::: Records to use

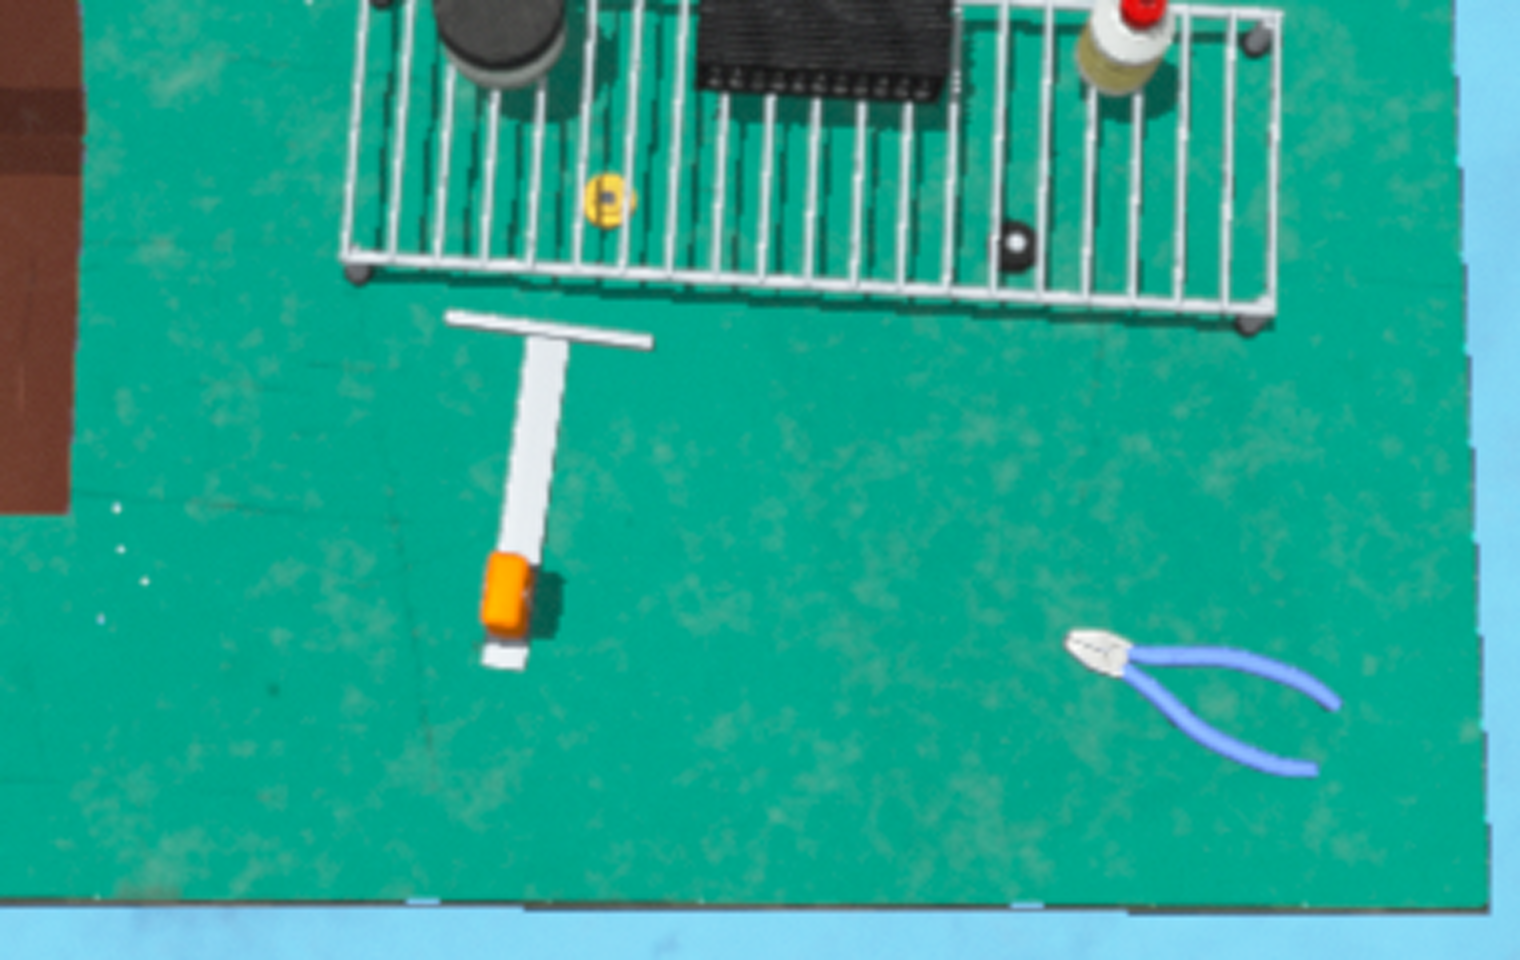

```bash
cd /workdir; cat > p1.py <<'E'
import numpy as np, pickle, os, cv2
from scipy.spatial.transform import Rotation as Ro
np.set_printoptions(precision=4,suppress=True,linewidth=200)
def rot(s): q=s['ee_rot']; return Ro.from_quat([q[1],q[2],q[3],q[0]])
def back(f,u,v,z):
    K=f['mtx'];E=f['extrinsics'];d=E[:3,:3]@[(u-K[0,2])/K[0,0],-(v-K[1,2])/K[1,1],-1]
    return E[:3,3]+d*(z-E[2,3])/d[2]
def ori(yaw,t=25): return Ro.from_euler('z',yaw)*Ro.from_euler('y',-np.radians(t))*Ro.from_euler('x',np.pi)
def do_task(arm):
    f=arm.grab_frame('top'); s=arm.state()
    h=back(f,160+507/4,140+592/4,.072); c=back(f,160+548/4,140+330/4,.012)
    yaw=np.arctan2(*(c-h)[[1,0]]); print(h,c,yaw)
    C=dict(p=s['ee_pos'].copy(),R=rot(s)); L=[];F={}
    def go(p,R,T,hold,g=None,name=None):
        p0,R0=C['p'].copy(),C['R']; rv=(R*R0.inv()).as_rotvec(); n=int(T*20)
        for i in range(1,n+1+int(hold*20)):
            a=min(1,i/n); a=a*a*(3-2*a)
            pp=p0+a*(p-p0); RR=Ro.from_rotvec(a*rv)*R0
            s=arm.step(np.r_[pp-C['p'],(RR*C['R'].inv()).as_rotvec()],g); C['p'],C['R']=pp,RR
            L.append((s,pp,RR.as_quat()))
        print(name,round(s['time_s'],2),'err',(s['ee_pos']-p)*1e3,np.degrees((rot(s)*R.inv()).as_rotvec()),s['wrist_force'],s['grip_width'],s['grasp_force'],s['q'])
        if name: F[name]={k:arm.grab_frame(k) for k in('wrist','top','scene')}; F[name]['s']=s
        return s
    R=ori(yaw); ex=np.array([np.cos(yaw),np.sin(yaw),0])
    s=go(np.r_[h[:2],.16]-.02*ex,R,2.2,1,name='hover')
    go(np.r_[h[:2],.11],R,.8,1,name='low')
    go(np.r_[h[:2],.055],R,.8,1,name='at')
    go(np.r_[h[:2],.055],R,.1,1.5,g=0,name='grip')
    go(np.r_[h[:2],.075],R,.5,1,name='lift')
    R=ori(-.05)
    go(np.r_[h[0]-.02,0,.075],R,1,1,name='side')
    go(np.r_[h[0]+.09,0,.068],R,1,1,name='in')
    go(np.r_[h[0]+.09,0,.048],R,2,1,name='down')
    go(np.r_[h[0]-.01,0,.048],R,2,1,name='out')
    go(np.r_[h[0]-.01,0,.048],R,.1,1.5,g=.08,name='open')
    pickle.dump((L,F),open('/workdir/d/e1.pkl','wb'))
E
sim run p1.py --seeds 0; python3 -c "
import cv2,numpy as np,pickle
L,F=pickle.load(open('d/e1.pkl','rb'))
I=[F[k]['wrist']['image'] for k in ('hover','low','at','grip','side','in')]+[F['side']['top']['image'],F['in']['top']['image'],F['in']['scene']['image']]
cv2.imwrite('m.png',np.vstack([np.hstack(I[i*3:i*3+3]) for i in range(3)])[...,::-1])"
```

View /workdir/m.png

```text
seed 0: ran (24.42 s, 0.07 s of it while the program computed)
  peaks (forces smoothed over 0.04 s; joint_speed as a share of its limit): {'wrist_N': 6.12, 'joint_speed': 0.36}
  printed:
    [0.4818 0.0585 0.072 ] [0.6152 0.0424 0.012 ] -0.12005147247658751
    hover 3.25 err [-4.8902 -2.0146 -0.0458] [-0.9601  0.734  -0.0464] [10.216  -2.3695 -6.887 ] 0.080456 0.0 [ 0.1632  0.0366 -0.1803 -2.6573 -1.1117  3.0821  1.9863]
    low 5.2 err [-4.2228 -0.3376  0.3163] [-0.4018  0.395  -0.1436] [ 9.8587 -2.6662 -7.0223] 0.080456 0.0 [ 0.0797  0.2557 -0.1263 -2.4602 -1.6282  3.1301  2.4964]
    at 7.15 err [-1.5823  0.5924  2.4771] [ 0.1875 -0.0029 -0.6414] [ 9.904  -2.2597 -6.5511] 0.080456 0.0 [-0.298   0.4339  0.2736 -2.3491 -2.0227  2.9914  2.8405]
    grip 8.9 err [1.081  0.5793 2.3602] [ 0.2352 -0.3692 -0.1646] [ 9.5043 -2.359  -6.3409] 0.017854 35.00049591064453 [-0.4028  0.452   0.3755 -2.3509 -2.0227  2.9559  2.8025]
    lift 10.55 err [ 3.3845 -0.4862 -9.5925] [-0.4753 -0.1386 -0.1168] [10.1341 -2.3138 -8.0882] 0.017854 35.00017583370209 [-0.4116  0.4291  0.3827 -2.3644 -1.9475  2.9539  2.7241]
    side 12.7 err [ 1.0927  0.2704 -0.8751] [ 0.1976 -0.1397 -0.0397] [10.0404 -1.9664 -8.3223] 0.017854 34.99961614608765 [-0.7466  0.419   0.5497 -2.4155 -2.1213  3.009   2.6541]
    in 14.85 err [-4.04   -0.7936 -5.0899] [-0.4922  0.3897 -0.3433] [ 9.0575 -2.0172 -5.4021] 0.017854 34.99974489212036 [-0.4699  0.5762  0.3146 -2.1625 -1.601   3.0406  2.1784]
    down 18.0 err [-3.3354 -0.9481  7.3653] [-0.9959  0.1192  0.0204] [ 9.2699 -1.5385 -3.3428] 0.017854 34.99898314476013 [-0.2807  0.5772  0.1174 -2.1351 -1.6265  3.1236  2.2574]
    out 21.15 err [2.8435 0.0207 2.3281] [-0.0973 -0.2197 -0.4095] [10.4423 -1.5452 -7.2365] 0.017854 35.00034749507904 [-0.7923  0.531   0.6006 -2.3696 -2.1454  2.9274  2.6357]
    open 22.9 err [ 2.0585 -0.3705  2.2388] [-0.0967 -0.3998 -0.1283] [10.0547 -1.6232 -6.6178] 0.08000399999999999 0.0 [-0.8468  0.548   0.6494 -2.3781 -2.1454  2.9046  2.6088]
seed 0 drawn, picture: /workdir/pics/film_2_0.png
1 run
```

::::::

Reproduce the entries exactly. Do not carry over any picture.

```bash
cd /workdir; cat > p1.py <<'E'
import numpy as np, pickle, os, cv2
from scipy.spatial.transform import Rotation as Ro
np.set_printoptions(precision=4,suppress=True,linewidth=200)
def rot(s): q=s['ee_rot']; return Ro.from_quat([q[1],q[2],q[3],q[0]])
def back(f,u,v,z):
    K=f['mtx'];E=f['extrinsics'];d=E[:3,:3]@[(u-K[0,2])/K[0,0],-(v-K[1,2])/K[1,1],-1]
    return E[:3,3]+d*(z-E[2,3])/d[2]
def ori(yaw,t=25): return Ro.from_euler('z',yaw)*Ro.from_euler('y',-np.radians(t))*Ro.from_euler('x',np.pi)
def do_task(arm):
    f=arm.grab_frame('top'); s=arm.state()
    h=back(f,160+507/4,140+592/4,.072); c=back(f,160+548/4,140+330/4,.012)
    yaw=np.arctan2(*(c-h)[[1,0]]); print(h,c,yaw)
    C=dict(p=s['ee_pos'].copy(),R=rot(s)); L=[];F={}
    def go(p,R,T,hold,g=None,name=None):
        p0,R0=C['p'].copy(),C['R']; rv=(R*R0.inv()).as_rotvec(); n=int(T*20)
        for i in range(1,n+1+int(hold*20)):
            a=min(1,i/n); a=a*a*(3-2*a)
            pp=p0+a*(p-p0); RR=Ro.from_rotvec(a*rv)*R0
            s=arm.step(np.r_[pp-C['p'],(RR*C['R'].inv()).as_rotvec()],g); C['p'],C['R']=pp,RR
            L.append((s,pp,RR.as_quat()))
        print(name,round(s['time_s'],2),'err',(s['ee_pos']-p)*1e3,np.degrees((rot(s)*R.inv()).as_rotvec()),s['wrist_force'],s['grip_width'],s['grasp_force'],s['q'])
        if name: F[name]={k:arm.grab_frame(k) for k in('wrist','top','scene')}; F[name]['s']=s
        return s
    R=ori(yaw); ex=np.array([np.cos(yaw),np.sin(yaw),0])
    s=go(np.r_[h[:2],.16]-.02*ex,R,2.2,1,name='hover')
    go(np.r_[h[:2],.11],R,.8,1,name='low')
    go(np.r_[h[:2],.055],R,.8,1,name='at')
    go(np.r_[h[:2],.055],R,.1,1.5,g=0,name='grip')
    go(np.r_[h[:2],.075],R,.5,1,name='lift')
    R=ori(-.05)
    go(np.r_[h[0]-.02,0,.075],R,1,1,name='side')
    go(np.r_[h[0]+.09,0,.068],R,1,1,name='in')
    go(np.r_[h[0]+.09,0,.048],R,2,1,name='down')
    go(np.r_[h[0]-.01,0,.048],R,2,1,name='out')
    go(np.r_[h[0]-.01,0,.048],R,.1,1.5,g=.08,name='open')
    pickle.dump((L,F),open('/workdir/d/e1.pkl','wb'))
E
sim run p1.py --seeds 0; python3 -c "
import cv2,numpy as np,pickle
L,F=pickle.load(open('d/e1.pkl','rb'))
I=[F[k]['wrist']['image'] for k in ('hover','low','at','grip','side','in')]+[F['side']['top']['image'],F['in']['top']['image'],F['in']['scene']['image']]
cv2.imwrite('m.png',np.vstack([np.hstack(I[i*3:i*3+3]) for i in range(3)])[...,::-1])"
```

View /workdir/m.png

```text
seed 0: ran (24.42 s, 0.07 s of it while the program computed)
  peaks (forces smoothed over 0.04 s; joint_speed as a share of its limit): {'wrist_N': 6.12, 'joint_speed': 0.36}
  printed:
    [0.4818 0.0585 0.072 ] [0.6152 0.0424 0.012 ] -0.12005147247658751
    hover 3.25 err [-4.8902 -2.0146 -0.0458] [-0.9601  0.734  -0.0464] [10.216  -2.3695 -6.887 ] 0.080456 0.0 [ 0.1632  0.0366 -0.1803 -2.6573 -1.1117  3.0821  1.9863]
    low 5.2 err [-4.2228 -0.3376  0.3163] [-0.4018  0.395  -0.1436] [ 9.8587 -2.6662 -7.0223] 0.080456 0.0 [ 0.0797  0.2557 -0.1263 -2.4602 -1.6282  3.1301  2.4964]
    at 7.15 err [-1.5823  0.5924  2.4771] [ 0.1875 -0.0029 -0.6414] [ 9.904  -2.2597 -6.5511] 0.080456 0.0 [-0.298   0.4339  0.2736 -2.3491 -2.0227  2.9914  2.8405]
    grip 8.9 err [1.081  0.5793 2.3602] [ 0.2352 -0.3692 -0.1646] [ 9.5043 -2.359  -6.3409] 0.017854 35.00049591064453 [-0.4028  0.452   0.3755 -2.3509 -2.0227  2.9559  2.8025]
    lift 10.55 err [ 3.3845 -0.4862 -9.5925] [-0.4753 -0.1386 -0.1168] [10.1341 -2.3138 -8.0882] 0.017854 35.00017583370209 [-0.4116  0.4291  0.3827 -2.3644 -1.9475  2.9539  2.7241]
    side 12.7 err [ 1.0927  0.2704 -0.8751] [ 0.1976 -0.1397 -0.0397] [10.0404 -1.9664 -8.3223] 0.017854 34.99961614608765 [-0.7466  0.419   0.5497 -2.4155 -2.1213  3.009   2.6541]
    in 14.85 err [-4.04   -0.7936 -5.0899] [-0.4922  0.3897 -0.3433] [ 9.0575 -2.0172 -5.4021] 0.017854 34.99974489212036 [-0.4699  0.5762  0.3146 -2.1625 -1.601   3.0406  2.1784]
    down 18.0 err [-3.3354 -0.9481  7.3653] [-0.9959  0.1192  0.0204] [ 9.2699 -1.5385 -3.3428] 0.017854 34.99898314476013 [-0.2807  0.5772  0.1174 -2.1351 -1.6265  3.1236  2.2574]
    out 21.15 err [2.8435 0.0207 2.3281] [-0.0973 -0.2197 -0.4095] [10.4423 -1.5452 -7.2365] 0.017854 35.00034749507904 [-0.7923  0.531   0.6006 -2.3696 -2.1454  2.9274  2.6357]
    open 22.9 err [ 2.0585 -0.3705  2.2388] [-0.0967 -0.3998 -0.1283] [10.0547 -1.6232 -6.6178] 0.08000399999999999 0.0 [-0.8468  0.548   0.6494 -2.3781 -2.1454  2.9046  2.6088]
seed 0 drawn, picture: /workdir/pics/film_2_0.png
1 run
```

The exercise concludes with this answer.